U – Union – souvent proclamée mais peu pratiquée, comme si elle faisait peur parce qu’elle fait la force des autres. Ne va pas de soi et ne résulte pas uniquement de palabres sans fin, mais d’actes et d’expériences partagées. Reste à savoir si on peut s’en passer.
V – Vision – celle, possible en Afrique, d’un monde nouveau où l’Humanité peut se réinventer dans tous les domaines sans copier des modèles extérieurs qui ont atteint leurs limites, essoufflés car improductifs. Tout un programme pour une Union Africaine qui souffle ses cinquante bougies.
W – Wisdom – populaire et ancestrale, la sagesse africaine est pleine d’un bons sens qui manque tant au monde dit développé, lequel ferait bien de s’en inspirer pour retrouver le sens des réalités. L’Afrique a au moins autant à dire au reste du monde que l’inverse.
X – Xtractives – parmi les ressources naturelles encore sous exploitées et mal redistribuées. L’appel ambitieux du Président Bongo sonne fort : qu’à partir de 2020, aucune ressource naturelle ne quitte le continent sans avoir été traitée. Dont acte.
Y – Youth– au centre des préoccupations, l’avenir du continent. Une jeunesse qui a soif de réalisations concrètes, de satisfaction de besoins immédiats et de perspectives d’avenir, de prise en compte de ses aspirations dans des sociétés où le culte de l’Ancien s’impose et où le rythme du renouvellement des dirigeants ne suit plus celui des transformations sociétales qui s’opèrent en profondeur, au risque de décrocher d’avec les réalités locales. Le « Printemps de l’Afrique » ne fait que commencer. En attendant que la nature fasse son œuvre de renouvellement forcé, il serait suicidaire pour un régime de ne pas écouter les aspirations légitimes de ses Jeunes.

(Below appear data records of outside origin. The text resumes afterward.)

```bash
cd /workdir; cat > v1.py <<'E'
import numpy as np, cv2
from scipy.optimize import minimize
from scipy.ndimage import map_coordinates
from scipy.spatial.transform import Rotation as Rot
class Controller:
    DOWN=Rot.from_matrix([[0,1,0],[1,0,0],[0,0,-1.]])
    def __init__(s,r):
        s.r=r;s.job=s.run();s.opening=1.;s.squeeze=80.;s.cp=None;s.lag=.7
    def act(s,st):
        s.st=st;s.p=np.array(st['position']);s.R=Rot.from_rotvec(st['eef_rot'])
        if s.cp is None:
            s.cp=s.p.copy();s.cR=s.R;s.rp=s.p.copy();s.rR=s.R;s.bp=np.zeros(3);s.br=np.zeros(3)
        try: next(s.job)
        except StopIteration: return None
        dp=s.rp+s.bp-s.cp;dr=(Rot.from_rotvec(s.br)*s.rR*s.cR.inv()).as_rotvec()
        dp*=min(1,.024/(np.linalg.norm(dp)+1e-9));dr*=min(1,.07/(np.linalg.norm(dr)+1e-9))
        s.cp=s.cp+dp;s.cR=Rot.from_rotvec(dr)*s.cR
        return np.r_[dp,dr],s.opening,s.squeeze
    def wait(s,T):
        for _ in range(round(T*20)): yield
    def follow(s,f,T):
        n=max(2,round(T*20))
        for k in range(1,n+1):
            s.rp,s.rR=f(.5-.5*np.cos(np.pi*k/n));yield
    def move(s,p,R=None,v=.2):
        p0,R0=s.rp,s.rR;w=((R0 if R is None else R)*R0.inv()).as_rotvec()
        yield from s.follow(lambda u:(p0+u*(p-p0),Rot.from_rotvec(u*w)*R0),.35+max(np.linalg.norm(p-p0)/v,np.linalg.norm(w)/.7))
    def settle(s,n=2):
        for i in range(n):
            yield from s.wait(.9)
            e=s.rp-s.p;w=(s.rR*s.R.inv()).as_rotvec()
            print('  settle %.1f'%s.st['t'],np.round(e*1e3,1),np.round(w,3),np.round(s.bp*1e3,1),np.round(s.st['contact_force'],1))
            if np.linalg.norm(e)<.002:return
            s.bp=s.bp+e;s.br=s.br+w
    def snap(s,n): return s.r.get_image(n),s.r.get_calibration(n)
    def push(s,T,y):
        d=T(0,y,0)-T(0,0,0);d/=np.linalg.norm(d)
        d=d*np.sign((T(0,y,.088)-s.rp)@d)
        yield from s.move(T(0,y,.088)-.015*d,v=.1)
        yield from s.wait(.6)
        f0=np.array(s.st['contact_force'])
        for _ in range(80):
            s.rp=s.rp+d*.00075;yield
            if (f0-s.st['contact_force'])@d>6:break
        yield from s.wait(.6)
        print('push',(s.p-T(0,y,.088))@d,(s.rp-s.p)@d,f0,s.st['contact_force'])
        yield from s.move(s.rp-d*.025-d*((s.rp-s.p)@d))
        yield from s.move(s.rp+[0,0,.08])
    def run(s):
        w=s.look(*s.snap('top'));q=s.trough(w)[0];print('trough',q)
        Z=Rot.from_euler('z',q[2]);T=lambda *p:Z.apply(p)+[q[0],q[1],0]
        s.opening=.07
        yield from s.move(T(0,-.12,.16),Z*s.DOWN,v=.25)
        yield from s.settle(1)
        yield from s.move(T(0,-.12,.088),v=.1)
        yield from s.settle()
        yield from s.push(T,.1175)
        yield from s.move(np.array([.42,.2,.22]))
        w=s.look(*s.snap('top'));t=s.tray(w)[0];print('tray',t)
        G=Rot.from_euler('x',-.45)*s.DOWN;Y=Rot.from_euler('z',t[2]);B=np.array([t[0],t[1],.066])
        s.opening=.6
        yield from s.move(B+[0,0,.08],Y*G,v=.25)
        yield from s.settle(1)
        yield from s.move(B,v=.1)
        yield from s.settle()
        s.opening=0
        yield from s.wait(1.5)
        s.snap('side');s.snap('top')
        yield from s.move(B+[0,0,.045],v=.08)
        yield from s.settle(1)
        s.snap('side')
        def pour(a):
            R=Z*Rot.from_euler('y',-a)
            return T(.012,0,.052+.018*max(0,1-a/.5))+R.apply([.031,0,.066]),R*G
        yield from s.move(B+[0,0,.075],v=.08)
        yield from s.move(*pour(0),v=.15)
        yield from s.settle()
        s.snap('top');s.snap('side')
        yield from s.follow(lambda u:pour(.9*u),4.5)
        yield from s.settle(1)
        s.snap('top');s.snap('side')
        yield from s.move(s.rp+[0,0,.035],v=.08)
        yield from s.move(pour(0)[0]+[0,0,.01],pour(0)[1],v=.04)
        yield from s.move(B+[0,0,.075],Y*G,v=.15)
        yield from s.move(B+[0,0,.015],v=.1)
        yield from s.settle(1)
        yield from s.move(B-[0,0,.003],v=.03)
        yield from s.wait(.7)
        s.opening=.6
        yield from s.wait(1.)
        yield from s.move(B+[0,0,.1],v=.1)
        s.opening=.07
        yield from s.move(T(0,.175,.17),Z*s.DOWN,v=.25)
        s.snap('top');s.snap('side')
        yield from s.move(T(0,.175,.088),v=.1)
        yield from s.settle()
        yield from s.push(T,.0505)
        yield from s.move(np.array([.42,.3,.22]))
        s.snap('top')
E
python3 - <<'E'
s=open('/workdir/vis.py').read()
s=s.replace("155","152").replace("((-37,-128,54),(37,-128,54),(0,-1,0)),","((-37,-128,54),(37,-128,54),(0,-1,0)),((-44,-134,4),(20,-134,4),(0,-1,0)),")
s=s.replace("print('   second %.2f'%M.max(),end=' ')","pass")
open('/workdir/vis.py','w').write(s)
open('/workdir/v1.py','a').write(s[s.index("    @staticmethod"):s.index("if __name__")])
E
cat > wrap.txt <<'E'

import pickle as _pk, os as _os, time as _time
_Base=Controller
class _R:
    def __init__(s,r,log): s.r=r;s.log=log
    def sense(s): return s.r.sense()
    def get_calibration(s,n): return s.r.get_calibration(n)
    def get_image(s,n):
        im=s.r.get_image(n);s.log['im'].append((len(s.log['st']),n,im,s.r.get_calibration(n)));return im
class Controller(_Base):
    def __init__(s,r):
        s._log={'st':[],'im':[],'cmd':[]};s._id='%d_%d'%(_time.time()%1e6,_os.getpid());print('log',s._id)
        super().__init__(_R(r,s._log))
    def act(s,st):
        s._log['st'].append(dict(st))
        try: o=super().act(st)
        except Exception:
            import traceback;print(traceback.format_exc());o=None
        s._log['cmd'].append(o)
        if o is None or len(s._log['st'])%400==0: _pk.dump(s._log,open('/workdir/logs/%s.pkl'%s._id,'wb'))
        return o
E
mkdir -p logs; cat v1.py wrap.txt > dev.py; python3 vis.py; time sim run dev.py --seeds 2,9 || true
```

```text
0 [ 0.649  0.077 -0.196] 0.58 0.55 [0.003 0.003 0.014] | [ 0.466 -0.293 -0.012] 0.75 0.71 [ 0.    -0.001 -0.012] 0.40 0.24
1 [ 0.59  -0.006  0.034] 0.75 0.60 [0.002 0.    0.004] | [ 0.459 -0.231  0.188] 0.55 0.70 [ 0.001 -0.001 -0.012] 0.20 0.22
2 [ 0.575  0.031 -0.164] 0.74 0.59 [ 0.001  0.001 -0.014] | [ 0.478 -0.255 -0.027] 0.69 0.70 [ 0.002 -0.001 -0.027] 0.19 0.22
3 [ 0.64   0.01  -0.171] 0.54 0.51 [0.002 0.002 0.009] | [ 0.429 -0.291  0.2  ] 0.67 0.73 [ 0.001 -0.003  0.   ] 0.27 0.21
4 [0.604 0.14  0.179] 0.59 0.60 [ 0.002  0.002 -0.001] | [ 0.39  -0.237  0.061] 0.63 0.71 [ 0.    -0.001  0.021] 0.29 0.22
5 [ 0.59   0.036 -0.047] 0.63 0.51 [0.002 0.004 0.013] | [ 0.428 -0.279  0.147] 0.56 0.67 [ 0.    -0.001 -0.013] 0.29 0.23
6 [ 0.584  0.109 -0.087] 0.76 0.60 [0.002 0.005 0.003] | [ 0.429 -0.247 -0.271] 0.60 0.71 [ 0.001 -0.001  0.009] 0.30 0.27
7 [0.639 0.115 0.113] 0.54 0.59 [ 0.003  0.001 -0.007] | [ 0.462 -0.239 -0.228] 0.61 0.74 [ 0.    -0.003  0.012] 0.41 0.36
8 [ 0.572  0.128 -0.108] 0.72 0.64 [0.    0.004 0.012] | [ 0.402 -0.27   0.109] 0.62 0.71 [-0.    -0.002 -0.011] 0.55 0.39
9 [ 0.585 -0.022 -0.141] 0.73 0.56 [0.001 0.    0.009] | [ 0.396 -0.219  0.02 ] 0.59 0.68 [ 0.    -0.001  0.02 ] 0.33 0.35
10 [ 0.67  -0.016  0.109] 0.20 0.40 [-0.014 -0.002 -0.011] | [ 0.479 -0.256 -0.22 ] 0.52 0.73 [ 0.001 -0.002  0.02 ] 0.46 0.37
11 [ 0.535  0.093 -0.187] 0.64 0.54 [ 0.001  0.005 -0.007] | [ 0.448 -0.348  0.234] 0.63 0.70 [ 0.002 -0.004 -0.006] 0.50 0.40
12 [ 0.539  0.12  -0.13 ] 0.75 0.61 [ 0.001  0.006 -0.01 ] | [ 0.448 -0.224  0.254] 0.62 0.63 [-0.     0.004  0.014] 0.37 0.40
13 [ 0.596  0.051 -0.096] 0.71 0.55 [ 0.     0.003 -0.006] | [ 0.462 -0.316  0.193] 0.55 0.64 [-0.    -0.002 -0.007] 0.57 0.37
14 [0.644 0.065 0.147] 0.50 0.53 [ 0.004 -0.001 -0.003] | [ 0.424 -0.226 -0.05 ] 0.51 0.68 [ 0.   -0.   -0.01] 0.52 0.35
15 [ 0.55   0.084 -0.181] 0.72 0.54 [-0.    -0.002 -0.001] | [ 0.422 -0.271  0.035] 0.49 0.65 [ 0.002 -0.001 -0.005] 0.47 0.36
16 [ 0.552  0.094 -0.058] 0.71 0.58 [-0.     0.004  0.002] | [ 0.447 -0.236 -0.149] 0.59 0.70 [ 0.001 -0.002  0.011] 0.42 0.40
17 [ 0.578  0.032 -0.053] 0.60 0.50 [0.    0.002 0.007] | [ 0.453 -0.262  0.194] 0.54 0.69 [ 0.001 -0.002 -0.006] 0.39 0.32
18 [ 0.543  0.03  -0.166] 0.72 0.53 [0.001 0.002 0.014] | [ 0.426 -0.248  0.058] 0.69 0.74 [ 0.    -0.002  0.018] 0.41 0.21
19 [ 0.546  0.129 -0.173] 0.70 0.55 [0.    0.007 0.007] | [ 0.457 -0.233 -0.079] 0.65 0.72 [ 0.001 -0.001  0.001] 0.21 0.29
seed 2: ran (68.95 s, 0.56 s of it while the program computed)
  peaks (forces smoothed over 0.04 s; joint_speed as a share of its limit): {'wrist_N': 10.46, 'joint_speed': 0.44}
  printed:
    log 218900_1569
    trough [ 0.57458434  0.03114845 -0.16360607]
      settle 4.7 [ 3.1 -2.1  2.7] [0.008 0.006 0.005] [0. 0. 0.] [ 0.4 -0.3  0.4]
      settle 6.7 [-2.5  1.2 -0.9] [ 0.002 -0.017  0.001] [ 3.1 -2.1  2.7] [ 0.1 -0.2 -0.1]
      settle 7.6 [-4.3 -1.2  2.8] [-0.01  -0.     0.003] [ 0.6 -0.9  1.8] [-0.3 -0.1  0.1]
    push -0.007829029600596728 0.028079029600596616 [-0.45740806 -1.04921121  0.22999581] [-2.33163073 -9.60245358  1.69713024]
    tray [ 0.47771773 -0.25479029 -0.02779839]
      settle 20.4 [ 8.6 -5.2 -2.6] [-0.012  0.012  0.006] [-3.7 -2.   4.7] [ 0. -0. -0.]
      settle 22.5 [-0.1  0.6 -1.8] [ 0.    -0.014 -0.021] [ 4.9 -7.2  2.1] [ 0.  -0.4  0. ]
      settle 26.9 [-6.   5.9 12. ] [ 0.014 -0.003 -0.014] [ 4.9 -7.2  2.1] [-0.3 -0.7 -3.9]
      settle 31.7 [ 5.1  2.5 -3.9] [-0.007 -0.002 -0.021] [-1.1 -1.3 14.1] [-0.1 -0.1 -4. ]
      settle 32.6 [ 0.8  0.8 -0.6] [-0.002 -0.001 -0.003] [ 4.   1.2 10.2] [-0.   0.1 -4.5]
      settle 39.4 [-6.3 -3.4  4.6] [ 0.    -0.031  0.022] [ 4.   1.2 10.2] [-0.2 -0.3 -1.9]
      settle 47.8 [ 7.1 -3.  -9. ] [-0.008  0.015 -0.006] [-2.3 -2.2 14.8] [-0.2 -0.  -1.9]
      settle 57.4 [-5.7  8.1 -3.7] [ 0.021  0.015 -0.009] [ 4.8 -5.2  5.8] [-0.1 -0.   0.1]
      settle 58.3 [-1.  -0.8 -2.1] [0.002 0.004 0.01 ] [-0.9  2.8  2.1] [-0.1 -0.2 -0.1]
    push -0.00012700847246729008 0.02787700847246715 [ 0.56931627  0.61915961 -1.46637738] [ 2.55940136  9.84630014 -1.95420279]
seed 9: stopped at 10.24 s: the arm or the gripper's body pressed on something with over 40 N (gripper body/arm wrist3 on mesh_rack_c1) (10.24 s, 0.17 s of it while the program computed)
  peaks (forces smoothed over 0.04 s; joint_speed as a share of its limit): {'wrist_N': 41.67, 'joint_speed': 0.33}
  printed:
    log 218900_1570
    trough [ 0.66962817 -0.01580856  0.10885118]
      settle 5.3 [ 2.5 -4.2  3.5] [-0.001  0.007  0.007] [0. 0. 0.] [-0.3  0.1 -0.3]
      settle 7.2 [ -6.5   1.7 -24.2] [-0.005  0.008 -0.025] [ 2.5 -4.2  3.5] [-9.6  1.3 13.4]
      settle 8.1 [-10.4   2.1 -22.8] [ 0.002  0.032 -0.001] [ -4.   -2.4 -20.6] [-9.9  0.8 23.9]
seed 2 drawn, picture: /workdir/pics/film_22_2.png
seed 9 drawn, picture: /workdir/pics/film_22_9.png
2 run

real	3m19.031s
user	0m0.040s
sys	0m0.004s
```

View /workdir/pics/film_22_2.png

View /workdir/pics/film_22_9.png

Z– il y a tant d’autres aspects à traiter, chacun y inscrira celui qui lui tient à cœur en fonction de ses engagements, du mouvement itératif entre une action inspirée par la réflexion et une réflexion inscrite dans l’action, à qui elle donne sens et valeur. « Agir en homme de pensée et penser en homme d’action », idéal universel d’un philosophe occidental, programme d’une vie.
Ainsi, l’énoncé des domaines qui font l’actualité dans un environnement africain encore largement vierge, donne le vertige et ouvre de formidables perspectives. Si, d’un point de vue historique, on peut rétorquer que le monde est toujours dans une phase de transition, il parait néanmoins qu’à l’époque de célébration des Jubilés des Indépendances, les pays africains se trouvent actuellement à un point de basculement vers un avenir à construire par la pratique, le courage et la volonté.
Il semble qu’un point de non-retour dans l’émergence du continent africain soit atteint. Comme l’affirmait au forum un éminent professeur américain de macro économie : il est désormais moins risqué d’investir en Afrique que de ne pas y investir. Or, cette dynamique coïncide avec une crise économique et morale à l’échelle internationale, signe d’un monde en mutation dans lequel l’Afrique a l’opportunité de jouer un rôle majeur au côté d’autres puissances asiatiques et sud-américaines. Formulons le vœu que les Africains saisissent leur chance.